NEW ORLEANS — The plaintiff in a Catholic clergy sex abuse lawsuit halted by the Archdiocese of New Orleans’ federal bankruptcy filing is seeking to have his case moved back into state court in hopes of continuing to pursue his claims.
In a filing late Tuesday, the plaintiff’s attorneys argue that the suit revolves around matters of state law and therefore should be transferred back to Orleans Parish Civil District Court rather than handled in the federal system.
It is the first time a clerical molestation claimant has asked to return his case to state court and advance it since the archdiocese filed for Chapter 11 bankruptcy protection on May 1. The bankruptcy automatically stayed more than two dozen unresolved clergy abuse lawsuits filed in Orleans Parish civil court, which the archdiocese separately moved to the city’s federal courthouse.
The lawyers for the plaintiff, who sued anonymously, argued that moving a case like his to the federal system may have been little more than shopping for a more favorable forum, which they say is not reason enough for the switch. To support this point, the lawyers pointed to the involvement in the bankruptcy case of an attorney, Douglas Draper, who apparently first tried to represent a committee mostly comprised of molestation survivors but ultimately aligned himself with the church.
According to the attorneys for the plaintiff, Draper at one point sent a memo to the plaintiff’s attorneys advising them that federal judges may be more likely to rule that such clerical molestation cases are invalid because they were filed too long after the alleged molestation occurred.
Draper’s memo to the plaintiff’s attorneys singled out one jurist in particular: U.S. District Judge Martin Feldman, who was appointed to the bench by President Ronald Reagan and has written about how he converted from Judaism to Catholicism in 2009 with guidance from then-Archbishop Alfred Hughes
“Imagine the … issue being decided by Judge Feldman or another judge with his judicial philosophy,” said the memo, which was attached to the filing prepared by the plaintiff’s legal team of Soren Gisleson, John Denenea and Richard Trahant.
After sending the memo, Draper enrolled as the bankruptcy attorney representing the interests of more than 150 church parishes, nursing and senior living homes, and other community service agencies all affiliated with the archdiocese.
Draper didn't respond to a request for comment. Archdiocesan officials declined comment, citing a policy against discussing litigation outside of court.
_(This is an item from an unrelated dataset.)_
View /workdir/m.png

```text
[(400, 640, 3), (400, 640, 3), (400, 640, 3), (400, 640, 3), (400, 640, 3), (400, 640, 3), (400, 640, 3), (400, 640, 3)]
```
U.S. District Judge Carl Barbier — not Feldman — is overseeing the case which produced Tuesday’s document. Barbier hasn’t ruled on the filing.
Several of the other transferred abuse cases did end up getting allotted to Feldman.
The plaintiff in Tuesday’s filing alleges that he was sexually molested beginning in the late 1970s — when he was a child — by priests Michael Fraser and Paul Calamari. Fraser and Calamari were named in the archdiocese’s November 2018 list of clergymen who'd been faced with credible allegations of child molestation.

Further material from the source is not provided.